Figure 4. Effect of atmyc2/zbf1 mutation on the regulation of G-box containing promoters.

(A–B), In each panel, wild-type and atmyc2/zbf1 mutant seedlings carrying respective transgene were shown on the left and right, respectively. GUS staining patterns of six-day-old wild-type and atmyc2 seedlings carrying G/NOS101-GUS (A) and G-GATA/NOS101-GUS (B) transgene grown in different light or dark conditions as indicated. (C–D) GUS activities of wild-type and atmyc2 seedlings carrying G/NOS101-GUS (C) and G-GATA/NOS101-GUS (D) transgene grown in different light or dark conditions as indicated. Error bars represents SD (n = 3). ** P≤0.01 and *** P≤0.001 for values significantly differ from WT in respective growth conditions. All the above experiments were performed at least thrice with similar results.

Figure 5. Effect of atmyc2/zbf1 mutation on the tissue specific expression of Z- box containing promoters in adult plants.

In each panel (A-H) wild-type and atmyc2 seedlings carrying respective transgene are shown on the left and right, respectively. For tissue specific staining, 35-days-old adult plants grown in 14 h Light/10 h Dark cycle were used for the experiment. (A–D) The GUS staining patterns of Z/NOS-GUS transgene from leaf (A), stem (B), flower (C) and root (D). (E–H) The GUS staining patterns of CAB1-GUS transgene from leaf (E), stem (F), flower (G), and root (H). (I–J) GUS activities of 35-day-old wild-type and atmyc2 plants carrying Z/NOS101-GUS (I) and CAB1-GUS (J) transgene. Error bars represents SD (n = 3). Error bars represents SD (n = 3). ** P≤0.01 and *** P≤0.001 for values significantly differ from WT in respective tissues. All the above experiments were performed at least thrice with similar results.

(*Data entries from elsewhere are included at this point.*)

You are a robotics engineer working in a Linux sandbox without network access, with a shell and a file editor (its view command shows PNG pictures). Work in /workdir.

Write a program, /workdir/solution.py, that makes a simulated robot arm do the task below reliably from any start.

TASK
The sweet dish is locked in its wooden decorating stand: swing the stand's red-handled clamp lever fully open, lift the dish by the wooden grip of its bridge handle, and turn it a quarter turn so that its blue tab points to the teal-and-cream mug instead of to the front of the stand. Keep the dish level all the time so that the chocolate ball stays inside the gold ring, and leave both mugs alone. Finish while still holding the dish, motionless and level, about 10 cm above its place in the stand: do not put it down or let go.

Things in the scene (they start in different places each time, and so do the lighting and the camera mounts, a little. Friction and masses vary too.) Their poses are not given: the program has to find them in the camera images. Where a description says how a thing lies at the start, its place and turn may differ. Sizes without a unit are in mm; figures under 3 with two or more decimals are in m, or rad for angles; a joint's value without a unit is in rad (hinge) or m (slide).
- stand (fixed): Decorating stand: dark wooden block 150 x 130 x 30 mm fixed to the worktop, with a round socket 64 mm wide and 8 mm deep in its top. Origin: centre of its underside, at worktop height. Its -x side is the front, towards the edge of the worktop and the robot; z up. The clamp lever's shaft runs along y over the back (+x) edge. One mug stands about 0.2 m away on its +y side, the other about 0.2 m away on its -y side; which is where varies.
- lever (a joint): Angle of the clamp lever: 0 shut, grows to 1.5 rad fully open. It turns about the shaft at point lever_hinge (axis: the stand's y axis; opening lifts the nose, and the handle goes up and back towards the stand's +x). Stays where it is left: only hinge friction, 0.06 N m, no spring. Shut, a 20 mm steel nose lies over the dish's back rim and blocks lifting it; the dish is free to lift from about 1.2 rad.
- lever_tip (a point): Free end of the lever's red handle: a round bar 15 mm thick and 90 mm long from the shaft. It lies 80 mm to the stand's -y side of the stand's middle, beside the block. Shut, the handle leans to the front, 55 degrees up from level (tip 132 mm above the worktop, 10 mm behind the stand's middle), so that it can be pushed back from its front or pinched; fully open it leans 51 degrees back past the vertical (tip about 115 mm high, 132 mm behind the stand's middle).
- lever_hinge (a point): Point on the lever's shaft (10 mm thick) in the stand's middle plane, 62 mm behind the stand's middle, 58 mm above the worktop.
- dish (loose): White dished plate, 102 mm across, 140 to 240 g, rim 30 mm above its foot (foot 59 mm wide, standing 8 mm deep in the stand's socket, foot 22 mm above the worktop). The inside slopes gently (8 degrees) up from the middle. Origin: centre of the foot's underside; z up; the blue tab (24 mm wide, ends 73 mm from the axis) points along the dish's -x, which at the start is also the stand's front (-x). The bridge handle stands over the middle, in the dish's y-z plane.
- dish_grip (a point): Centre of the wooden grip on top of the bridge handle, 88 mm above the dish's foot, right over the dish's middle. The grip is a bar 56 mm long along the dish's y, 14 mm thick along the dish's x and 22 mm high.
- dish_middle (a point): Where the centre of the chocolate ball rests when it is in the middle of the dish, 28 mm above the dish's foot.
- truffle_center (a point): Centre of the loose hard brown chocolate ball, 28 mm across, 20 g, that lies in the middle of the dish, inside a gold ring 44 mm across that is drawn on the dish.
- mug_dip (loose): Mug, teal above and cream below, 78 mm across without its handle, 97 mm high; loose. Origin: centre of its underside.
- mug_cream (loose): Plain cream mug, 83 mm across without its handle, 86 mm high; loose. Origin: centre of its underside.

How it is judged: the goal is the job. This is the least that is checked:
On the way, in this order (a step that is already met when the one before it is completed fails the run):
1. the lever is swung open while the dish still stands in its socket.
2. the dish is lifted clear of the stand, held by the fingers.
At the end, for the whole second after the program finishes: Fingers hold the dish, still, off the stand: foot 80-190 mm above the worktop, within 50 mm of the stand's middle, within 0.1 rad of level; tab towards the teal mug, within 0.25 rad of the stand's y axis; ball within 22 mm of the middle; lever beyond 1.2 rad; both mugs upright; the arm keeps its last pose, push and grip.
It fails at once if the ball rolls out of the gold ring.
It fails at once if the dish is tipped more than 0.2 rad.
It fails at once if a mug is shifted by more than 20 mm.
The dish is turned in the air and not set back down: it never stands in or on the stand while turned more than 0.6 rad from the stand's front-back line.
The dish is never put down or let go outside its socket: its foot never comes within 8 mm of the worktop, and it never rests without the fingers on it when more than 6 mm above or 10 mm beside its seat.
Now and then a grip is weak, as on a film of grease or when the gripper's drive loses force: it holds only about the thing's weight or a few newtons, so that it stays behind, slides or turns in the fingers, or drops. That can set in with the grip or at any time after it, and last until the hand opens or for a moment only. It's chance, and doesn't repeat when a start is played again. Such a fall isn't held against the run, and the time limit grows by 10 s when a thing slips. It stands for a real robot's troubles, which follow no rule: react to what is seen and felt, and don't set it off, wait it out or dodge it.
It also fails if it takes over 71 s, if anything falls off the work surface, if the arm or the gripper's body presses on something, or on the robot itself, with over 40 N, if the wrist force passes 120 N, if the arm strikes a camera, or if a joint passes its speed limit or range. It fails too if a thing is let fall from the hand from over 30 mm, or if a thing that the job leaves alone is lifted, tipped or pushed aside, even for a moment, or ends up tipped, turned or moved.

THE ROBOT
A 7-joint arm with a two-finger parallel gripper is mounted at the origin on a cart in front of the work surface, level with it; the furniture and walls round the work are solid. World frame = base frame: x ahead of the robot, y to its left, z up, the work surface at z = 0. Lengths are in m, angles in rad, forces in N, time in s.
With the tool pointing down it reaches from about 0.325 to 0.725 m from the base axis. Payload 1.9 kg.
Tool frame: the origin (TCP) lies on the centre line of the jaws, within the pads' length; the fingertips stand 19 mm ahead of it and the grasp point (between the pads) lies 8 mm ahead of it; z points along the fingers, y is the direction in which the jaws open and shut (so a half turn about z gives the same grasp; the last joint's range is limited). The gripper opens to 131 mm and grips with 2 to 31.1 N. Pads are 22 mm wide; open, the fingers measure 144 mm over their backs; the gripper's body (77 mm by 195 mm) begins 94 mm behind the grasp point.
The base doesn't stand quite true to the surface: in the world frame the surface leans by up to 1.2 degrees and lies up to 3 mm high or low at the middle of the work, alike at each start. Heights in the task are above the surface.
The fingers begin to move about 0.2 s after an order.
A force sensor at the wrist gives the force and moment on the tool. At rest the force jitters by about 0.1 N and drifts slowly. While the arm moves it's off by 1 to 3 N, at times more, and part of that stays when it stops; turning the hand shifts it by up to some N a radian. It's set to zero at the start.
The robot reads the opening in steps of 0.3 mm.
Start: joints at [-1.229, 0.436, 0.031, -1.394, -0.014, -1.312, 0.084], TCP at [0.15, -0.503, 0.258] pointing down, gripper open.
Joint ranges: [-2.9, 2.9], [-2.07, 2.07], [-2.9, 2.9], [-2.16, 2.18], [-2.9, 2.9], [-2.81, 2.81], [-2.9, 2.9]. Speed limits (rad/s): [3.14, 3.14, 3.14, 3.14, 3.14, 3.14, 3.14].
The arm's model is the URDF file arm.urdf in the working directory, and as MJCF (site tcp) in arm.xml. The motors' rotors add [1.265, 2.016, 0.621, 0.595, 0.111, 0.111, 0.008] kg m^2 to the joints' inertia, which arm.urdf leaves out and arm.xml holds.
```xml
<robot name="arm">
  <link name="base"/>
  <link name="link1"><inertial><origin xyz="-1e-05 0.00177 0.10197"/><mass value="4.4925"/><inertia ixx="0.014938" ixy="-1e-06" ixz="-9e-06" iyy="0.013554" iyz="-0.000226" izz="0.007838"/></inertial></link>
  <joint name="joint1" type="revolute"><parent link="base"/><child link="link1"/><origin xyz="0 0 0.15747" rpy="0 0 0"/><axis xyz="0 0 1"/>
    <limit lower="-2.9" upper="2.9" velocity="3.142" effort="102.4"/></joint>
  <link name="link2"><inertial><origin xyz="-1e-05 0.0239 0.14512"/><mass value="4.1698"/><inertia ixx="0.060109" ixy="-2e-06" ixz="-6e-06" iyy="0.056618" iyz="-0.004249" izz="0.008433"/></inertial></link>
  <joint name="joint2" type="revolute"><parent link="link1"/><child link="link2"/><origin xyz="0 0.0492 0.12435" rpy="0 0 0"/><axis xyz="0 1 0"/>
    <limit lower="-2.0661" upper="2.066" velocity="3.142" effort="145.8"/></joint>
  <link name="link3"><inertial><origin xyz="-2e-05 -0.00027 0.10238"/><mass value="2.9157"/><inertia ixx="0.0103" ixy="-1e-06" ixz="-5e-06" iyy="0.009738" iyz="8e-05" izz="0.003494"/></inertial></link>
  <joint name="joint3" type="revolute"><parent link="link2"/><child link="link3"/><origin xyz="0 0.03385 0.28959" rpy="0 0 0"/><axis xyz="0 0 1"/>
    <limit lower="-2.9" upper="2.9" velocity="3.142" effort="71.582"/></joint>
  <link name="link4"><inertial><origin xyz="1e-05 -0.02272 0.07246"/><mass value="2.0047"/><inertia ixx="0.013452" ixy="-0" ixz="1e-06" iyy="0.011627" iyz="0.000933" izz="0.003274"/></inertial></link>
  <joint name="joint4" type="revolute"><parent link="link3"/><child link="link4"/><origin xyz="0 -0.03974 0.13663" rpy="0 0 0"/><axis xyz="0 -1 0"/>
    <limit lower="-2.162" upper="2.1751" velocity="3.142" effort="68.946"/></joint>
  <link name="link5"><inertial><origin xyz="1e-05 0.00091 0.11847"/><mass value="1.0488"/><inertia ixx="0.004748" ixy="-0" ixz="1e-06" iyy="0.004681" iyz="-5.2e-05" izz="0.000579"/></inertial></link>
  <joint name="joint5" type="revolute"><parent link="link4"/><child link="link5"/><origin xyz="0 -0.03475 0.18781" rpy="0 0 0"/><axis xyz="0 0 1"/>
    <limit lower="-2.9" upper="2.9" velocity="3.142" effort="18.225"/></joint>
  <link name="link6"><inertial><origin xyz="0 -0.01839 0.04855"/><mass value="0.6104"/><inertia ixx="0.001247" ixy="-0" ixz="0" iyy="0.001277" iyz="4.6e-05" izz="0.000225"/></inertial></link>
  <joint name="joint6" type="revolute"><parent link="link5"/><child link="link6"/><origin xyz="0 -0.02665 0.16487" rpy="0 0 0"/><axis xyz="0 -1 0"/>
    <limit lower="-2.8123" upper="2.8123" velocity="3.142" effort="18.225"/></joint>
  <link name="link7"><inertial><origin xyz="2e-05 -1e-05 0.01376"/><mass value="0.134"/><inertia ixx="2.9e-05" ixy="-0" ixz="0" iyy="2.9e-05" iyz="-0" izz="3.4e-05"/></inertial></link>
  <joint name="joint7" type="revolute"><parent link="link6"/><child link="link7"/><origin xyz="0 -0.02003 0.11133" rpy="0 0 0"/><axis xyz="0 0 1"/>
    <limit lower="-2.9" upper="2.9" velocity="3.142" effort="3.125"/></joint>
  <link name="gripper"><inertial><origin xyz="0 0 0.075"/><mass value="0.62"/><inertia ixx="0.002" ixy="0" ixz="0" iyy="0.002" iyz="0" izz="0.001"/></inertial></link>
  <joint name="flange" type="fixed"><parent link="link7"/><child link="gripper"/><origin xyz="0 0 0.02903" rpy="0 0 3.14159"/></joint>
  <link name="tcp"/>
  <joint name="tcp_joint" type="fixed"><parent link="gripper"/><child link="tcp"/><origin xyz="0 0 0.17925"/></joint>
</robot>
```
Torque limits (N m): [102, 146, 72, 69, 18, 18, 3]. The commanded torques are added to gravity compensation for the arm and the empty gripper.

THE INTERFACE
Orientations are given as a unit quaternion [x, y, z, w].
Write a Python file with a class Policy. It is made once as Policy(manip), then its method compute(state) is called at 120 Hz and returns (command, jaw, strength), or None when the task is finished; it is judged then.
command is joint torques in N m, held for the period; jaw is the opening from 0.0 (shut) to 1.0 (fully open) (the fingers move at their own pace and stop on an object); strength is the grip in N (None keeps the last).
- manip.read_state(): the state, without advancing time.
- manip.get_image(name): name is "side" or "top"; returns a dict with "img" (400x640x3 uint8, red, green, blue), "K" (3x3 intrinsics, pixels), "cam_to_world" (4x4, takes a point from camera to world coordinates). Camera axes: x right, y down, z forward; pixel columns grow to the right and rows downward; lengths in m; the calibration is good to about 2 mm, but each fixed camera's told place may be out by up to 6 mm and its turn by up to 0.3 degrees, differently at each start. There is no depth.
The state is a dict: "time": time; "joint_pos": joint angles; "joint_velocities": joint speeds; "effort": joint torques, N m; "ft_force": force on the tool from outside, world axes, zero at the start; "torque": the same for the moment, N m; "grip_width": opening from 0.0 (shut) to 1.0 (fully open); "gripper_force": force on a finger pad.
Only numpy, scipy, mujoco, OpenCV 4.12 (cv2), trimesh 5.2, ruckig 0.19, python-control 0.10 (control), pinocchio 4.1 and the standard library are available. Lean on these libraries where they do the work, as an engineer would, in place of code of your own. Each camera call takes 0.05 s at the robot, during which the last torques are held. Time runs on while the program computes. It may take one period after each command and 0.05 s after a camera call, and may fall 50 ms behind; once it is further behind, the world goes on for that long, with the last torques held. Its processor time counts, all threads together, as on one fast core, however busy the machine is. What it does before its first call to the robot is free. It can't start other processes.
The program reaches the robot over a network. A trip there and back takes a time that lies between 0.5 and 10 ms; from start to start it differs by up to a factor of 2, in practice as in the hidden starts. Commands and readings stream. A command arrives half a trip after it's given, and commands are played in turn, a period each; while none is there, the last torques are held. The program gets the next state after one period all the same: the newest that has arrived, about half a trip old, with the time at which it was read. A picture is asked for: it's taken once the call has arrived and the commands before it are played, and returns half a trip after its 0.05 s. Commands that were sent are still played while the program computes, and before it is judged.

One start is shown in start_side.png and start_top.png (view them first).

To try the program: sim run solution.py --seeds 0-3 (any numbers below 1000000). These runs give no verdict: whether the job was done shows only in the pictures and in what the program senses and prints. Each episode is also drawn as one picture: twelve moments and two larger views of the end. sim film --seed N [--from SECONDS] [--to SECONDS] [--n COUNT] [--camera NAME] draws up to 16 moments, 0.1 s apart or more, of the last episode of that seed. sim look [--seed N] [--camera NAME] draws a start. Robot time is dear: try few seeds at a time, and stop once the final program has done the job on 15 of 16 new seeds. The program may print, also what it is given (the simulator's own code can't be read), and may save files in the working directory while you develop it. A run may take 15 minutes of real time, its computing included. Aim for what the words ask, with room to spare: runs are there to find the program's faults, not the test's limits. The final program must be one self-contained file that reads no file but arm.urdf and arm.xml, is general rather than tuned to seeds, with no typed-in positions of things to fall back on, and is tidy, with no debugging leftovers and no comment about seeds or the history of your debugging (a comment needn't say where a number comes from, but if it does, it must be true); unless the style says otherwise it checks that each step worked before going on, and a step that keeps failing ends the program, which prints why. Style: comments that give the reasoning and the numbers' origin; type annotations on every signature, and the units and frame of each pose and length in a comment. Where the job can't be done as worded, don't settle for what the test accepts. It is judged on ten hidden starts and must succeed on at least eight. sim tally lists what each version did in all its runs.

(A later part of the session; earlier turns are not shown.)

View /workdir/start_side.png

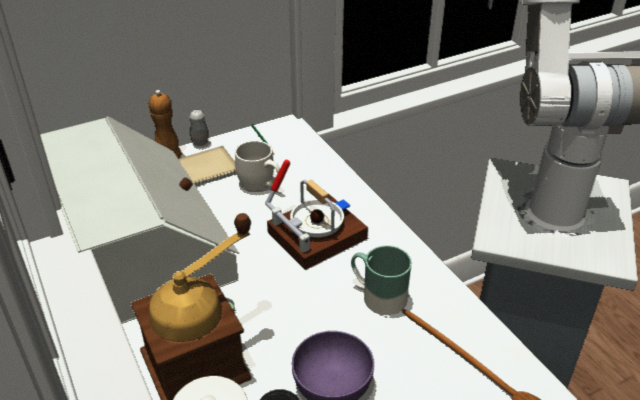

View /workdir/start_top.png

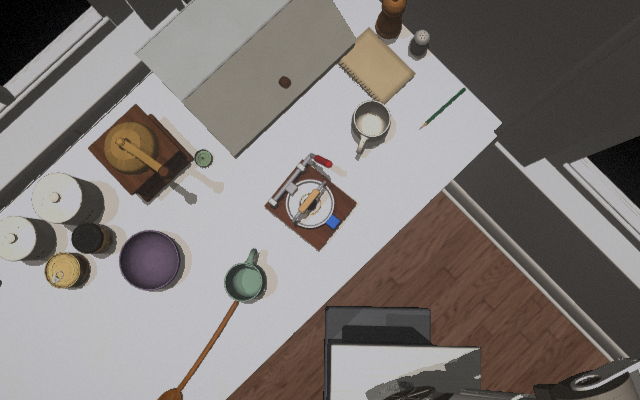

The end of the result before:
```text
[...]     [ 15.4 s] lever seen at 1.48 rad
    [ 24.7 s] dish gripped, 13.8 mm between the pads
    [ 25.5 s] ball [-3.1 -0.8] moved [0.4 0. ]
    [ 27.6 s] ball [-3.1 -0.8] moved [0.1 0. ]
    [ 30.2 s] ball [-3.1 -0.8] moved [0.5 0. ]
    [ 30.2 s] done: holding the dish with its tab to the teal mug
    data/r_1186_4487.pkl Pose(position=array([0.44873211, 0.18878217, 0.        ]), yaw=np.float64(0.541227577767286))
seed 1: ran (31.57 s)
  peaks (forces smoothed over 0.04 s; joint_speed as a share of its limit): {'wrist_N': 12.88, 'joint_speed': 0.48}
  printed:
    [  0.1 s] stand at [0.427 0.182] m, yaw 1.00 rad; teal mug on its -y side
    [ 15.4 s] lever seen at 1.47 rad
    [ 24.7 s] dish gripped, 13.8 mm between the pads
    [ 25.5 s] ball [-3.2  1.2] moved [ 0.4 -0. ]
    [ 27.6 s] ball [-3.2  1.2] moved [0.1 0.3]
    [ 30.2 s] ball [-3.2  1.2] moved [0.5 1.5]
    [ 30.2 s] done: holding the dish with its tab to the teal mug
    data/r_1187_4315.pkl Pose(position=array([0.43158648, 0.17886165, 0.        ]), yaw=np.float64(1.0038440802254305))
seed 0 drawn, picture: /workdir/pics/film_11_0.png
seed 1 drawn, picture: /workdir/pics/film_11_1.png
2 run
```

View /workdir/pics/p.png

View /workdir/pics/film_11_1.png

Figure 6. Effect of atmyc2/zbf1 mutation on the tissue specific expression of G- box containing promoters in adult plants.

(A–D)The GUS staining patterns of G/NOS101-GUS transgene from leaves (A), stem (B),flower (C), and root (D). (E–H)The GUS staining patterns of G-GATA/NOS101-GUS transgene from leaves (E), stem (F), flower (G), and root (H). (I–J) Comparison of GUS activities of 35-day-old wild-type and atmyc2 seedlings carrying G/NOS-GUS (I) and G-GATA/NOS101-GUS (J) transgene. Error bars represents SD (n = 3). Error bars represents SD (n = 3). ** P≤0.01 for values significantly differ from WT in respective in respective tissues. All the above experiments were performed at least thrice with similar results.

Figure 7. Mode of regulation of Z- and/or G-box containing promoters by MYC2 and SPA1.

MYC2 inhibits the expression of SPA1 . MYC2 negatively regulates the Z- and/or G-box containing promoters irrespective of light quality by directly binding to the promoters. Whereas SPA1 positively regulates the Z-box containing promoter, it negatively regulates the activity of native CAB1 in a wavelength independent manner through unknown regulatory protein (X) during photomorphogenesis.